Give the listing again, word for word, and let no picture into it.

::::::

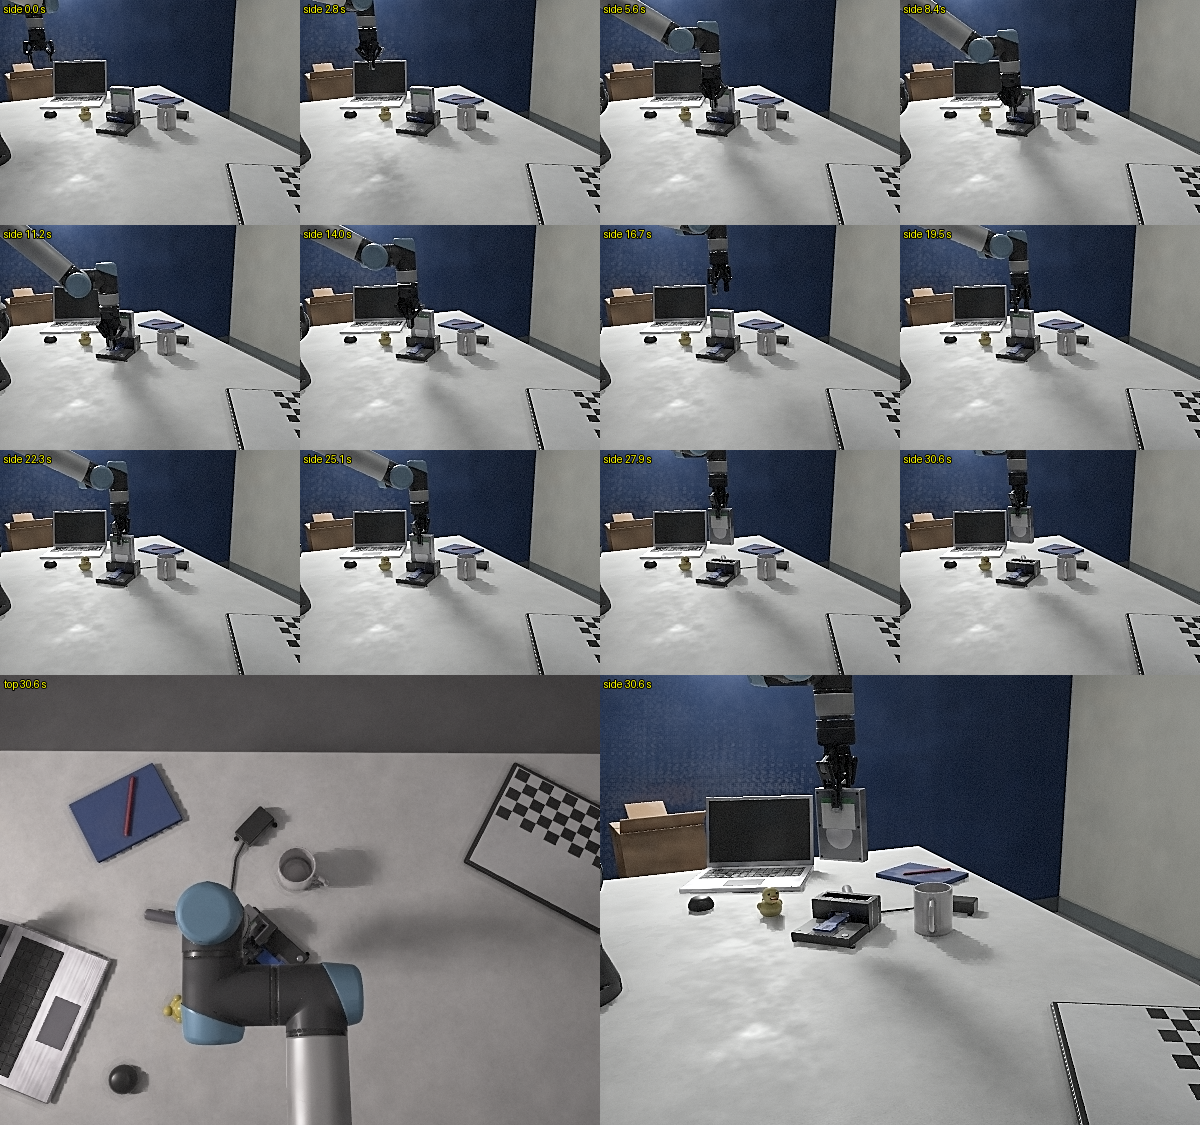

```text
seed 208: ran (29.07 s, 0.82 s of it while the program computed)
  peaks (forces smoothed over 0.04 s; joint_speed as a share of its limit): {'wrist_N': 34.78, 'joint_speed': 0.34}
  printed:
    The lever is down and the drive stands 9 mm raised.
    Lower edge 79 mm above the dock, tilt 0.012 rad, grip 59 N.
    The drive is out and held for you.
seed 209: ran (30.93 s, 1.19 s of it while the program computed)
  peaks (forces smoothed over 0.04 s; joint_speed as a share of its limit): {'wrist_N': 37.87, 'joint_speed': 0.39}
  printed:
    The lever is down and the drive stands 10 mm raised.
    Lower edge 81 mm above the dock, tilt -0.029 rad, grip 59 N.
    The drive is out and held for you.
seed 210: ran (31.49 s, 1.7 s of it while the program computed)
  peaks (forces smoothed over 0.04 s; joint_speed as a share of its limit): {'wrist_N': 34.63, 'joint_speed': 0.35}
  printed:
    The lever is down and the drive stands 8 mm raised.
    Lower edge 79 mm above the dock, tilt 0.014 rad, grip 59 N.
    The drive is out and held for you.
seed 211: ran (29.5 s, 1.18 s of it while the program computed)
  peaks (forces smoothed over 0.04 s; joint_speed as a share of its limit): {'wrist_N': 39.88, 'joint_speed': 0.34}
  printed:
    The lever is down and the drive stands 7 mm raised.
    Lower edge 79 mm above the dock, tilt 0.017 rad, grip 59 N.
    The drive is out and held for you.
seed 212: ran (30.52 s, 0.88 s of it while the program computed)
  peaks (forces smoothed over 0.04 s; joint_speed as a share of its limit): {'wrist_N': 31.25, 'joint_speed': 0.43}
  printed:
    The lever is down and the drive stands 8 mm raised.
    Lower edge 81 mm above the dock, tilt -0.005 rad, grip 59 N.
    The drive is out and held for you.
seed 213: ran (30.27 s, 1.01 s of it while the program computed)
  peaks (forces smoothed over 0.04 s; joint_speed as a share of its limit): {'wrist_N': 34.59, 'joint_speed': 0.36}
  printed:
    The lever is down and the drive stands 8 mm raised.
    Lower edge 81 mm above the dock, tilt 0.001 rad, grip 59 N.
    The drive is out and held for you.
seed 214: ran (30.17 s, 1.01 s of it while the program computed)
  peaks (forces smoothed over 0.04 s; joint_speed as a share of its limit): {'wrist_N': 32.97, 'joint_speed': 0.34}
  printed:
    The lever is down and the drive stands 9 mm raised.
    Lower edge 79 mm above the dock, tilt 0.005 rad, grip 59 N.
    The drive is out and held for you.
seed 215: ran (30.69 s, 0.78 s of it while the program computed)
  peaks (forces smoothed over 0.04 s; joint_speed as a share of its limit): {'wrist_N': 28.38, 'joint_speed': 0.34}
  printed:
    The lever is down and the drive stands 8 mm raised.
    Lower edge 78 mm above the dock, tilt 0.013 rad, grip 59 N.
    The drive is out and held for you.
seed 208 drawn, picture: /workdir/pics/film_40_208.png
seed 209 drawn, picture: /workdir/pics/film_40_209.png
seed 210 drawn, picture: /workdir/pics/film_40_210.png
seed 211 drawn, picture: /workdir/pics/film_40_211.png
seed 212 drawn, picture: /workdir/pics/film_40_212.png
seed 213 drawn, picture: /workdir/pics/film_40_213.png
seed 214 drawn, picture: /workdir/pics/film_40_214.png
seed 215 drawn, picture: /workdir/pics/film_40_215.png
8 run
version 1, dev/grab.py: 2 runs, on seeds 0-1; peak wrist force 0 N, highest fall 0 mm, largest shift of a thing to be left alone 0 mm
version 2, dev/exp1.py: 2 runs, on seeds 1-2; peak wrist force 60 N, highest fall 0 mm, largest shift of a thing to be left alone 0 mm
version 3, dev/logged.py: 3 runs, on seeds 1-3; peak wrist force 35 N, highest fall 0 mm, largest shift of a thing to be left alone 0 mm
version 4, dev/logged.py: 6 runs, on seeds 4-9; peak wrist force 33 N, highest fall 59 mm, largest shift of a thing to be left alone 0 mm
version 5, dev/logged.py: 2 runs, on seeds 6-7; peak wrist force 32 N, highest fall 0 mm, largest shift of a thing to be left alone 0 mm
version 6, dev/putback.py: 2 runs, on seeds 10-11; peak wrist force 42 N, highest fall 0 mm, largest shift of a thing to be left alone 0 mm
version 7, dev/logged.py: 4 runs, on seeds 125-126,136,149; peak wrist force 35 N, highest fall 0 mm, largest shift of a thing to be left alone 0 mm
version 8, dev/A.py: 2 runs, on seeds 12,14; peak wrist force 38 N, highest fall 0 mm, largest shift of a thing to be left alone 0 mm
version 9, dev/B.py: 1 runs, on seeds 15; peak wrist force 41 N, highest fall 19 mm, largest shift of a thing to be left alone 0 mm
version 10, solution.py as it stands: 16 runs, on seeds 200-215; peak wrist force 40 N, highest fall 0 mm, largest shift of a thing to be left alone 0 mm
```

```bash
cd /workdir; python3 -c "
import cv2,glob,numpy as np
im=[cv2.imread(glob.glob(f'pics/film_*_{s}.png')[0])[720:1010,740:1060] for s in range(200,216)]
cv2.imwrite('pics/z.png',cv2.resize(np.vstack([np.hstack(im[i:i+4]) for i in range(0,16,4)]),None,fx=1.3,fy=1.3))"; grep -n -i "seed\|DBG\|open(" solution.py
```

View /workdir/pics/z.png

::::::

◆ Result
```text
seed 208: ran (29.07 s, 0.82 s of it while the program computed)
  peaks (forces smoothed over 0.04 s; joint_speed as a share of its limit): {'wrist_N': 34.78, 'joint_speed': 0.34}
  printed:
    The lever is down and the drive stands 9 mm raised.
    Lower edge 79 mm above the dock, tilt 0.012 rad, grip 59 N.
    The drive is out and held for you.
seed 209: ran (30.93 s, 1.19 s of it while the program computed)
  peaks (forces smoothed over 0.04 s; joint_speed as a share of its limit): {'wrist_N': 37.87, 'joint_speed': 0.39}
  printed:
    The lever is down and the drive stands 10 mm raised.
    Lower edge 81 mm above the dock, tilt -0.029 rad, grip 59 N.
    The drive is out and held for you.
seed 210: ran (31.49 s, 1.7 s of it while the program computed)
  peaks (forces smoothed over 0.04 s; joint_speed as a share of its limit): {'wrist_N': 34.63, 'joint_speed': 0.35}
  printed:
    The lever is down and the drive stands 8 mm raised.
    Lower edge 79 mm above the dock, tilt 0.014 rad, grip 59 N.
    The drive is out and held for you.
seed 211: ran (29.5 s, 1.18 s of it while the program computed)
  peaks (forces smoothed over 0.04 s; joint_speed as a share of its limit): {'wrist_N': 39.88, 'joint_speed': 0.34}
  printed:
    The lever is down and the drive stands 7 mm raised.
    Lower edge 79 mm above the dock, tilt 0.017 rad, grip 59 N.
    The drive is out and held for you.
seed 212: ran (30.52 s, 0.88 s of it while the program computed)
  peaks (forces smoothed over 0.04 s; joint_speed as a share of its limit): {'wrist_N': 31.25, 'joint_speed': 0.43}
  printed:
    The lever is down and the drive stands 8 mm raised.
    Lower edge 81 mm above the dock, tilt -0.005 rad, grip 59 N.
    The drive is out and held for you.
seed 213: ran (30.27 s, 1.01 s of it while the program computed)
  peaks (forces smoothed over 0.04 s; joint_speed as a share of its limit): {'wrist_N': 34.59, 'joint_speed': 0.36}
  printed:
    The lever is down and the drive stands 8 mm raised.
    Lower edge 81 mm above the dock, tilt 0.001 rad, grip 59 N.
    The drive is out and held for you.
seed 214: ran (30.17 s, 1.01 s of it while the program computed)
  peaks (forces smoothed over 0.04 s; joint_speed as a share of its limit): {'wrist_N': 32.97, 'joint_speed': 0.34}
  printed:
    The lever is down and the drive stands 9 mm raised.
    Lower edge 79 mm above the dock, tilt 0.005 rad, grip 59 N.
    The drive is out and held for you.
seed 215: ran (30.69 s, 0.78 s of it while the program computed)
  peaks (forces smoothed over 0.04 s; joint_speed as a share of its limit): {'wrist_N': 28.38, 'joint_speed': 0.34}
  printed:
    The lever is down and the drive stands 8 mm raised.
    Lower edge 78 mm above the dock, tilt 0.013 rad, grip 59 N.
    The drive is out and held for you.
seed 208 drawn, picture: /workdir/pics/film_40_208.png
seed 209 drawn, picture: /workdir/pics/film_40_209.png
seed 210 drawn, picture: /workdir/pics/film_40_210.png
seed 211 drawn, picture: /workdir/pics/film_40_211.png
seed 212 drawn, picture: /workdir/pics/film_40_212.png
seed 213 drawn, picture: /workdir/pics/film_40_213.png
seed 214 drawn, picture: /workdir/pics/film_40_214.png
seed 215 drawn, picture: /workdir/pics/film_40_215.png
8 run
version 1, dev/grab.py: 2 runs, on seeds 0-1; peak wrist force 0 N, highest fall 0 mm, largest shift of a thing to be left alone 0 mm
version 2, dev/exp1.py: 2 runs, on seeds 1-2; peak wrist force 60 N, highest fall 0 mm, largest shift of a thing to be left alone 0 mm
version 3, dev/logged.py: 3 runs, on seeds 1-3; peak wrist force 35 N, highest fall 0 mm, largest shift of a thing to be left alone 0 mm
version 4, dev/logged.py: 6 runs, on seeds 4-9; peak wrist force 33 N, highest fall 59 mm, largest shift of a thing to be left alone 0 mm
version 5, dev/logged.py: 2 runs, on seeds 6-7; peak wrist force 32 N, highest fall 0 mm, largest shift of a thing to be left alone 0 mm
version 6, dev/putback.py: 2 runs, on seeds 10-11; peak wrist force 42 N, highest fall 0 mm, largest shift of a thing to be left alone 0 mm
version 7, dev/logged.py: 4 runs, on seeds 125-126,136,149; peak wrist force 35 N, highest fall 0 mm, largest shift of a thing to be left alone 0 mm
version 8, dev/A.py: 2 runs, on seeds 12,14; peak wrist force 38 N, highest fall 0 mm, largest shift of a thing to be left alone 0 mm
version 9, dev/B.py: 1 runs, on seeds 15; peak wrist force 41 N, highest fall 19 mm, largest shift of a thing to be left alone 0 mm
version 10, solution.py as it stands: 16 runs, on seeds 200-215; peak wrist force 40 N, highest fall 0 mm, largest shift of a thing to be left alone 0 mm
```

```bash
cd /workdir; python3 -c "
import cv2,glob,numpy as np
im=[cv2.imread(glob.glob(f'pics/film_*_{s}.png')[0])[720:1010,740:1060] for s in range(200,216)]
cv2.imwrite('pics/z.png',cv2.resize(np.vstack([np.hstack(im[i:i+4]) for i in range(0,16,4)]),None,fx=1.3,fy=1.3))"; grep -n -i "seed\|DBG\|open(" solution.py
```

View /workdir/pics/z.png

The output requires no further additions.